Release Date: May 13, 2025
Introduction
In Episode 654 of The Pete and Sebastian Show, hosts Pete Coriali and Sebastian Maniscalco dive into a blend of relatable comedic anecdotes and thought-provoking discussions. This episode, aptly titled "Airplane Kleenex & Bury Boxes," navigates through the frustrations of air travel and transitions into a humorous yet insightful exploration of religious education in modern society.
The episode kicks off with Pete introducing a listener named Patrick, who shares his less-than-pleasant experience during a recent flight. Patrick recounts being seated next to an elderly woman with a cane, leading to a series of comedic frustrations.
Key Discussions:
Claustrophobia and Seat Selection:
Tray Table Etiquette:
Overcomplicated Phone Cases:
Assistance Devices and Boarding:
Bathroom Etiquette and Delays:
Creative Solutions and Pet Peeves:
Notable Quotes:
Patrick (08:22): "I could tell from the get-go right away going, okay, this and, okay, you're gonna be a problem down the road somewhere."
Pete (04:15): "Would you rather fly aisle seat coach or window seat first class?"
Pete (05:19): "I don't like that. What's wrong with that?"
Transitioning from the chaos of air travel, Pete and Patrick delve into a discussion about religious education, specifically focusing on Catholic schools in Texas. They explore the intersection of faith, education, and children's understanding of religious symbols.
Key Discussions:
Exploring Catholic Schools:
Children's Perception of Religious Symbols:
Uniforms and Individuality:
Modern Challenges in Religious Institutions:
Notable Quotes:
Patrick (37:54): "My son goes, why did someone throw diamonds at him? They thought that the nails were diamonds that someone threw at him."

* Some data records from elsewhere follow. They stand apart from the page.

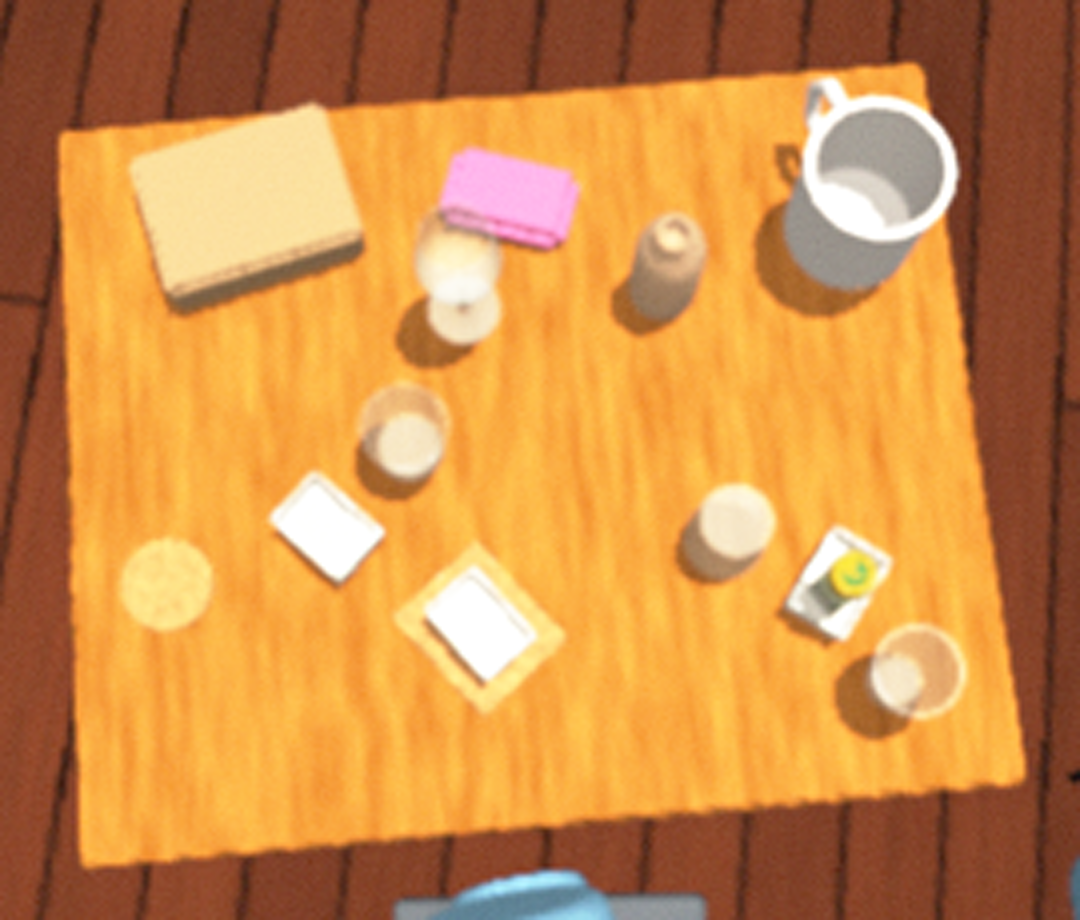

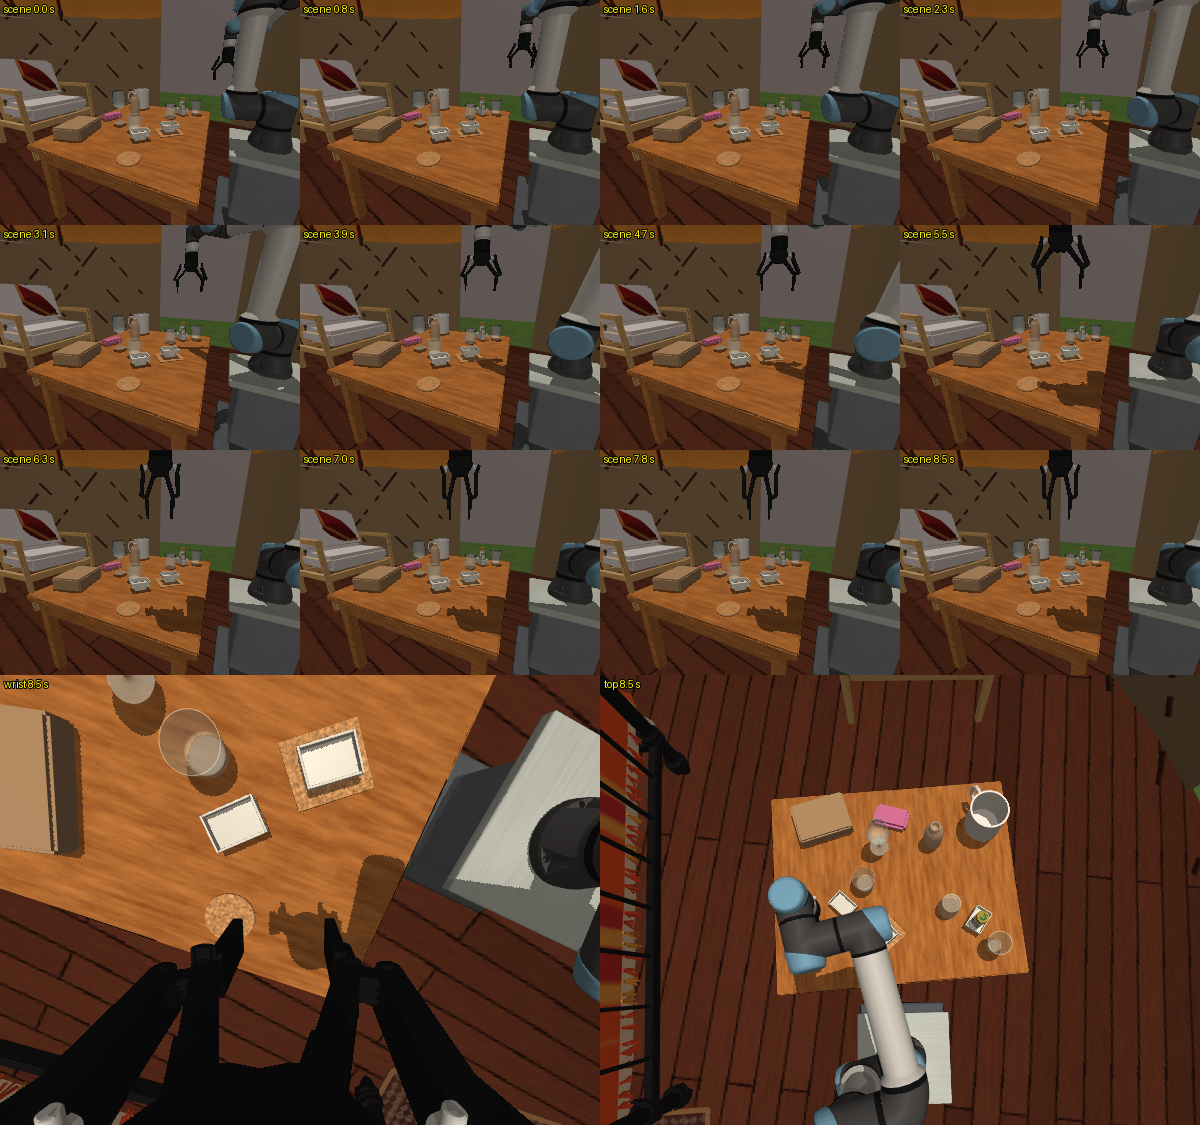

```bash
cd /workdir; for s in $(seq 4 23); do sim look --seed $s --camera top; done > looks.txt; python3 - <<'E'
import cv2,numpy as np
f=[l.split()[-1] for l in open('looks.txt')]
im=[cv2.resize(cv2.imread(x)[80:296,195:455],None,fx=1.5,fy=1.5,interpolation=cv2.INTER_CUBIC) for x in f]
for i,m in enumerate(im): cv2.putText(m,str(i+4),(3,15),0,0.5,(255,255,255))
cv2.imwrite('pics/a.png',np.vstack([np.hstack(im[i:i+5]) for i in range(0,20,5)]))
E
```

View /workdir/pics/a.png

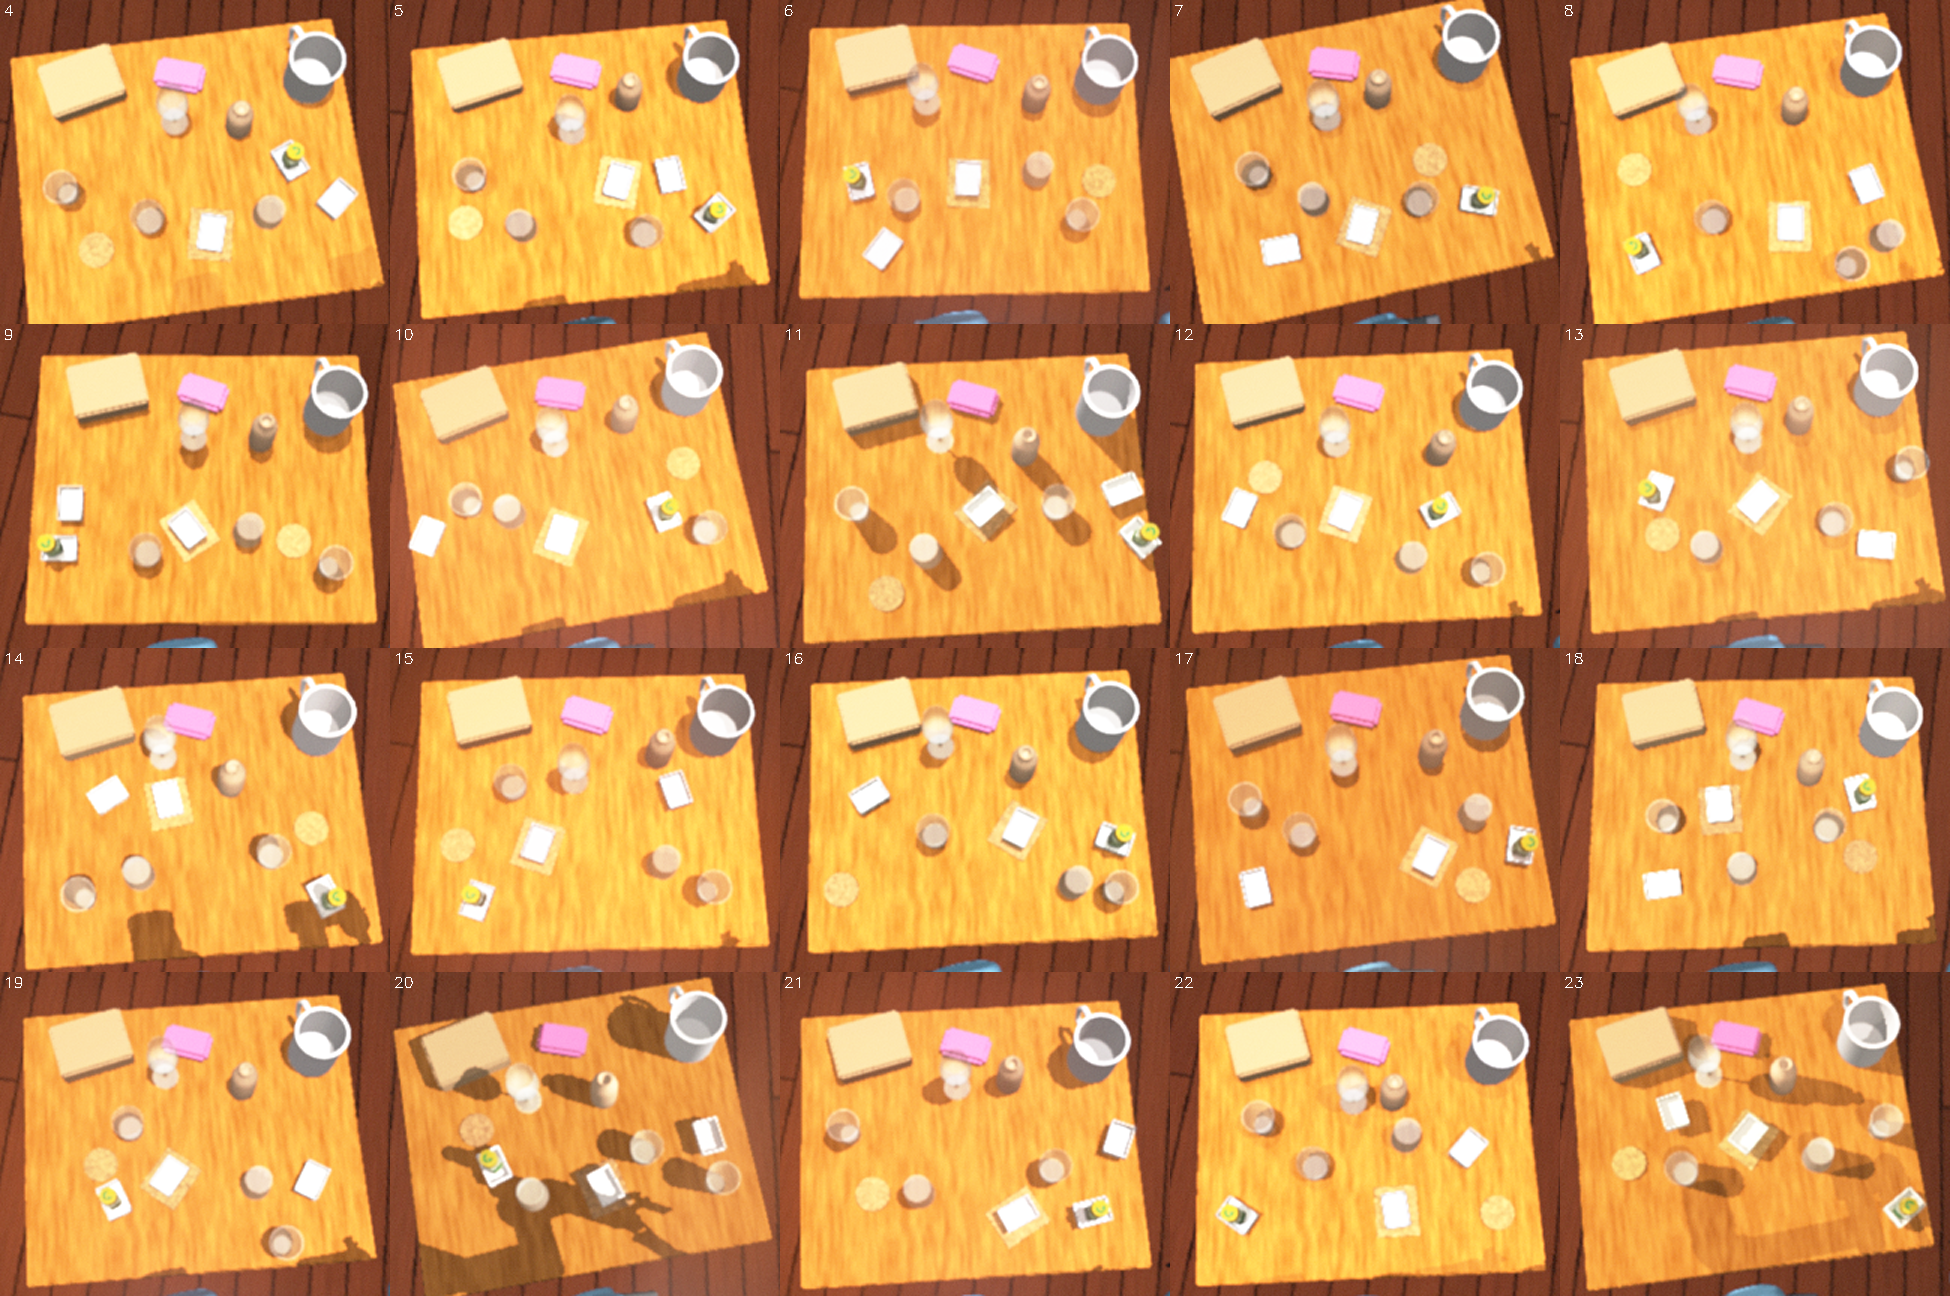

Pete (43:54): "You just made it sound like Jesus is on the cross because it was a rough crowd and he was having a bad set. Had a bad set and they nailed him up there."
Patrick (56:11): "If my kids got a shot, I tell them, listen, you want to be a priest, you be the best. You'd be the best of the best. And you go and try and be the Pope."
Throughout the episode, Pete and Sebastian intersperse their conversation with playful banter, humorous hypothetical scenarios, and comedic takes on serious topics. They discuss the implications of religious leadership, the hypothetical logistics of Papal requests, and the amusing dynamics of celebrity interactions.
Key Highlights:
Papal Permissions and Family Dynamics:
Cologne on Coffins:
Celebrity Encounters:
Notable Quotes:
Pete (60:05): "I don't know if anyone's ever banged in the Vatican. Can you imagine saying that?"
Patrick (62:27): "He was sleeping in the Vatican getting chef meals, you know?"
Conclusion
Episode 654 of The Pete and Sebastian Show masterfully balances comedic storytelling with insightful discussions. From the maddening intricacies of airplane etiquette to the profound yet humorous exploration of religious education, Pete and Sebastian offer listeners a rich tapestry of laughter intertwined with thoughtful reflections. This episode not only entertains but also invites listeners to ponder the everyday situations that shape our experiences and beliefs.
Notable Quotes Overview
On Airplane Etiquette:
On Religious Education:
On Humorous Hypotheticals:
This summary encapsulates the essence of Episode 654, highlighting the comedic elements and the hosts' ability to traverse diverse topics with ease and humor. Whether you're a regular listener or new to The Pete and Sebastian Show, this episode promises both laughter and meaningful conversation.